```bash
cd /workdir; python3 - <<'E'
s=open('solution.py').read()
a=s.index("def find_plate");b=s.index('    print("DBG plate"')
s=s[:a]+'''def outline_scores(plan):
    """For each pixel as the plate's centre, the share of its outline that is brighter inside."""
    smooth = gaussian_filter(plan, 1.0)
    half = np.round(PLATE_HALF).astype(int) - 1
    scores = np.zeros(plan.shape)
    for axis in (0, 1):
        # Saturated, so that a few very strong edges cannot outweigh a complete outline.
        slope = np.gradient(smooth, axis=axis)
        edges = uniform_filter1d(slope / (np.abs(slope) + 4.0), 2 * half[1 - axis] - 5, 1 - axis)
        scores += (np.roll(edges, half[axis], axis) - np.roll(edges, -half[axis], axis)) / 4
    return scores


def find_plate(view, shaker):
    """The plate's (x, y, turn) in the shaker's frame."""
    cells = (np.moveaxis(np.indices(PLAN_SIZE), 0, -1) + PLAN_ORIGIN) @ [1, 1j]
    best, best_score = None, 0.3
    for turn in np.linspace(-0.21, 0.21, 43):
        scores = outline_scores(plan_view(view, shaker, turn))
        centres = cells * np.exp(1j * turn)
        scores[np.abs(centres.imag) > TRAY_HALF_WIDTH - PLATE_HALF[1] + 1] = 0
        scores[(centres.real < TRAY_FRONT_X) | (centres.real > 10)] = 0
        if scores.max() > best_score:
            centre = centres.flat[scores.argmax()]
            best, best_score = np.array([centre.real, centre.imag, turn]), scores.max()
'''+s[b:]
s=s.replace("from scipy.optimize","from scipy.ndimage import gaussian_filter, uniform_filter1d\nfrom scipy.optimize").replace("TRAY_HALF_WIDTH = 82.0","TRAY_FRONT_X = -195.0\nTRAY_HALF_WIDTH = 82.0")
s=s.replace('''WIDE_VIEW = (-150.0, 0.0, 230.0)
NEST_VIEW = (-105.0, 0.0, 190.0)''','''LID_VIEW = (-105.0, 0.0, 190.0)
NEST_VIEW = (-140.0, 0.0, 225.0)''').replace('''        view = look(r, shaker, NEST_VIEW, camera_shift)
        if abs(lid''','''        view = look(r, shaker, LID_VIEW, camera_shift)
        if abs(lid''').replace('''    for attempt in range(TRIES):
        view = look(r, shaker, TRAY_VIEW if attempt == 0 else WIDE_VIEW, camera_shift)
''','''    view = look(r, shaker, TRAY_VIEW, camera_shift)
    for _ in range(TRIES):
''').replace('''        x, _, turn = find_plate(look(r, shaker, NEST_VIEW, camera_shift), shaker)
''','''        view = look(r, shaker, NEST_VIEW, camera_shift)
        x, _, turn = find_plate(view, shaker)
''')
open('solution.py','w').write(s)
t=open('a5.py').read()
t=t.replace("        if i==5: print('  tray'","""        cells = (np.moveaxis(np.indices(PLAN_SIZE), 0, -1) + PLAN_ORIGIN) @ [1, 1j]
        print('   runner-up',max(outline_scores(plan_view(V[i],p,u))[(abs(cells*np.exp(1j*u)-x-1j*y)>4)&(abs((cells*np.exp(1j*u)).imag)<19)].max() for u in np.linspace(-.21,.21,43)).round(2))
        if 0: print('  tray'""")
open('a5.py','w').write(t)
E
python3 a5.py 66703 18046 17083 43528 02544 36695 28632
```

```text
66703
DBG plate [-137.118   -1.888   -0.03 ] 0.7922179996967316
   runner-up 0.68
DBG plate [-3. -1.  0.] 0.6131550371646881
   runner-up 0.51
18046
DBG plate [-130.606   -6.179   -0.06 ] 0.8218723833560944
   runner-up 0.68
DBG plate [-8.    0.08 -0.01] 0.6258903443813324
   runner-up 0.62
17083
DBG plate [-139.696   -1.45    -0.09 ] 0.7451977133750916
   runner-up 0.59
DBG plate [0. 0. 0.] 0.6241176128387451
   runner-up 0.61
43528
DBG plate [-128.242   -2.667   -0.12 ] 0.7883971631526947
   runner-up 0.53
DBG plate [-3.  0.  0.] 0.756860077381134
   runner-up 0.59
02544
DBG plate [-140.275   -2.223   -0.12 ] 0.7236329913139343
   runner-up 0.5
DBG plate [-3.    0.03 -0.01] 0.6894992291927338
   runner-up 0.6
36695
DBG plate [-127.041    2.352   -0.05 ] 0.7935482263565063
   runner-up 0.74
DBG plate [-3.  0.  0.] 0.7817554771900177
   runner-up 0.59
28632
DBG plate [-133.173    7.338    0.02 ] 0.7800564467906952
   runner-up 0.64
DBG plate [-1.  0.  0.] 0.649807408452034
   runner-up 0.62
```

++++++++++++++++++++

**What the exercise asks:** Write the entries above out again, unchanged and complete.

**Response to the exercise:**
```bash
cd /workdir; python3 - <<'E'
s=open('solution.py').read()
a=s.index("def find_plate");b=s.index('    print("DBG plate"')
s=s[:a]+'''def outline_scores(plan):
    """For each pixel as the plate's centre, the share of its outline that is brighter inside."""
    smooth = gaussian_filter(plan, 1.0)
    half = np.round(PLATE_HALF).astype(int) - 1
    scores = np.zeros(plan.shape)
    for axis in (0, 1):
        # Saturated, so that a few very strong edges cannot outweigh a complete outline.
        slope = np.gradient(smooth, axis=axis)
        edges = uniform_filter1d(slope / (np.abs(slope) + 4.0), 2 * half[1 - axis] - 5, 1 - axis)
        scores += (np.roll(edges, half[axis], axis) - np.roll(edges, -half[axis], axis)) / 4
    return scores


def find_plate(view, shaker):
    """The plate's (x, y, turn) in the shaker's frame."""
    cells = (np.moveaxis(np.indices(PLAN_SIZE), 0, -1) + PLAN_ORIGIN) @ [1, 1j]
    best, best_score = None, 0.3
    for turn in np.linspace(-0.21, 0.21, 43):
        scores = outline_scores(plan_view(view, shaker, turn))
        centres = cells * np.exp(1j * turn)
        scores[np.abs(centres.imag) > TRAY_HALF_WIDTH - PLATE_HALF[1] + 1] = 0
        scores[(centres.real < TRAY_FRONT_X) | (centres.real > 10)] = 0
        if scores.max() > best_score:
            centre = centres.flat[scores.argmax()]
            best, best_score = np.array([centre.real, centre.imag, turn]), scores.max()
'''+s[b:]
s=s.replace("from scipy.optimize","from scipy.ndimage import gaussian_filter, uniform_filter1d\nfrom scipy.optimize").replace("TRAY_HALF_WIDTH = 82.0","TRAY_FRONT_X = -195.0\nTRAY_HALF_WIDTH = 82.0")
s=s.replace('''WIDE_VIEW = (-150.0, 0.0, 230.0)
NEST_VIEW = (-105.0, 0.0, 190.0)''','''LID_VIEW = (-105.0, 0.0, 190.0)
NEST_VIEW = (-140.0, 0.0, 225.0)''').replace('''        view = look(r, shaker, NEST_VIEW, camera_shift)
        if abs(lid''','''        view = look(r, shaker, LID_VIEW, camera_shift)
        if abs(lid''').replace('''    for attempt in range(TRIES):
        view = look(r, shaker, TRAY_VIEW if attempt == 0 else WIDE_VIEW, camera_shift)
''','''    view = look(r, shaker, TRAY_VIEW, camera_shift)
    for _ in range(TRIES):
''').replace('''        x, _, turn = find_plate(look(r, shaker, NEST_VIEW, camera_shift), shaker)
''','''        view = look(r, shaker, NEST_VIEW, camera_shift)
        x, _, turn = find_plate(view, shaker)
''')
open('solution.py','w').write(s)
t=open('a5.py').read()
t=t.replace("        if i==5: print('  tray'","""        cells = (np.moveaxis(np.indices(PLAN_SIZE), 0, -1) + PLAN_ORIGIN) @ [1, 1j]
        print('   runner-up',max(outline_scores(plan_view(V[i],p,u))[(abs(cells*np.exp(1j*u)-x-1j*y)>4)&(abs((cells*np.exp(1j*u)).imag)<19)].max() for u in np.linspace(-.21,.21,43)).round(2))
        if 0: print('  tray'""")
open('a5.py','w').write(t)
E
python3 a5.py 66703 18046 17083 43528 02544 36695 28632
```

```text
66703
DBG plate [-137.118   -1.888   -0.03 ] 0.7922179996967316
   runner-up 0.68
DBG plate [-3. -1.  0.] 0.6131550371646881
   runner-up 0.51
18046
DBG plate [-130.606   -6.179   -0.06 ] 0.8218723833560944
   runner-up 0.68
DBG plate [-8.    0.08 -0.01] 0.6258903443813324
   runner-up 0.62
17083
DBG plate [-139.696   -1.45    -0.09 ] 0.7451977133750916
   runner-up 0.59
DBG plate [0. 0. 0.] 0.6241176128387451
   runner-up 0.61
43528
DBG plate [-128.242   -2.667   -0.12 ] 0.7883971631526947
   runner-up 0.53
DBG plate [-3.  0.  0.] 0.756860077381134
   runner-up 0.59
02544
DBG plate [-140.275   -2.223   -0.12 ] 0.7236329913139343
   runner-up 0.5
DBG plate [-3.    0.03 -0.01] 0.6894992291927338
   runner-up 0.6
36695
DBG plate [-127.041    2.352   -0.05 ] 0.7935482263565063
   runner-up 0.74
DBG plate [-3.  0.  0.] 0.7817554771900177
   runner-up 0.59
28632
DBG plate [-133.173    7.338    0.02 ] 0.7800564467906952
   runner-up 0.64
DBG plate [-1.  0.  0.] 0.649807408452034
   runner-up 0.62
```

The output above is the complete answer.